Geometric Series

The series obtained by adding the terms of a G.P. is called the geometric series. Let {S_n} be the sum of the first n terms of the G.P. The nth term is {a_1}{r^{n - 1}}, the \left( {n - 1} \right)th term is {a_1}{r^{n - 2}}, etc.
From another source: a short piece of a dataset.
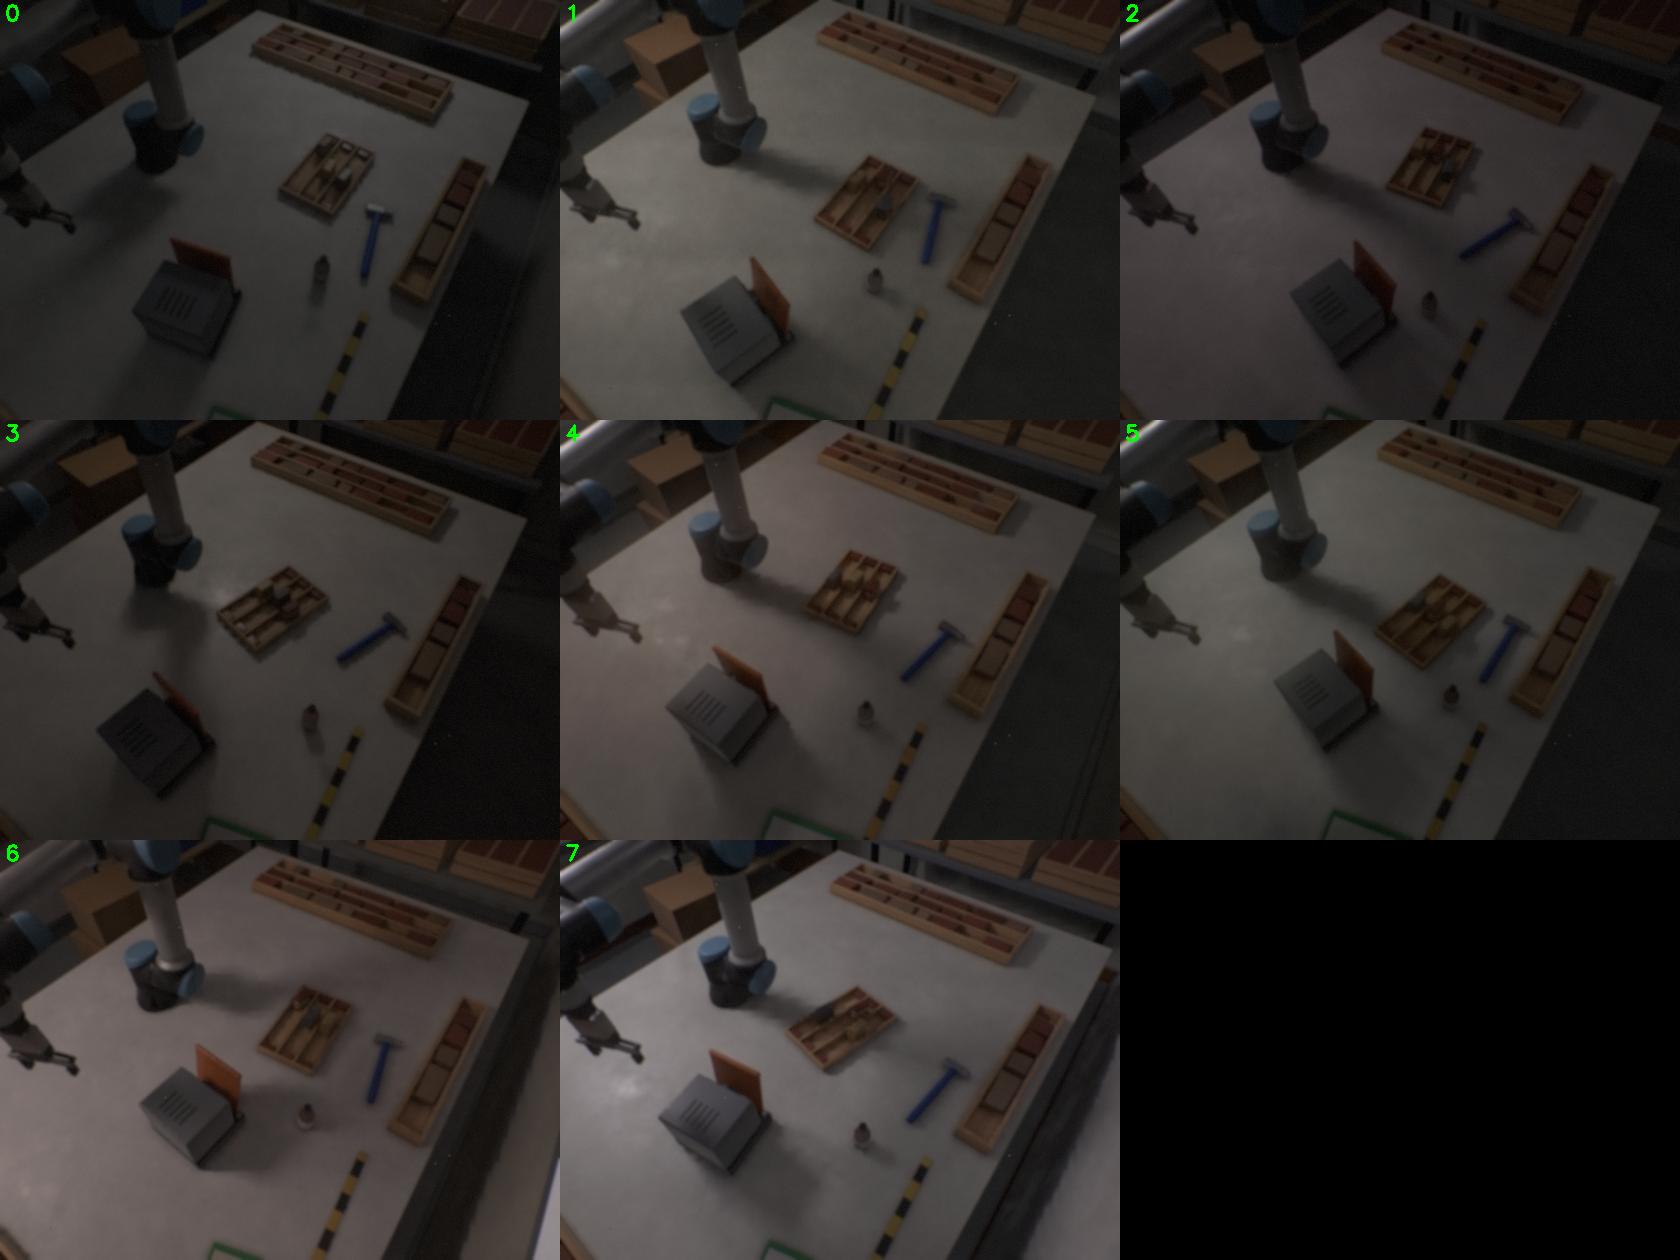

Hence
                        {S_n} = {a_1} + {a_1}r + {a_1}{r^2} + {a_1}{r^3} + \cdots + {a_1}{r^{n - 1}}   --- (1)
Multiplying both members of (1) by r, we get
                        r{S_n} = {a_1}r + {a_1}{r^2} + {a_1}{r^3} + {a_1}{r^4} + \cdots + {a_1}{r^n} --- (2)
On subtracting each side of (2) from the corresponding side of (1), we obtain
                                    {S_n} - r{S_n} = {a_1} -  {a_1}{r^n}
                                    {S_n}\left( {1 - r} \right) = {a_1} - {a_1}{r^n}
                        \therefore      {S_n} = \frac{{{a_1}\left( {1 - {r^n}} \right)}}{{1 - r}}{\text{if }}r < 1
If the common ratio in a G.P. is more than 1, then each successive term is greater than the previous one and the sum of the terms grows very rapidly and tends to an infinity as n tends to infinity.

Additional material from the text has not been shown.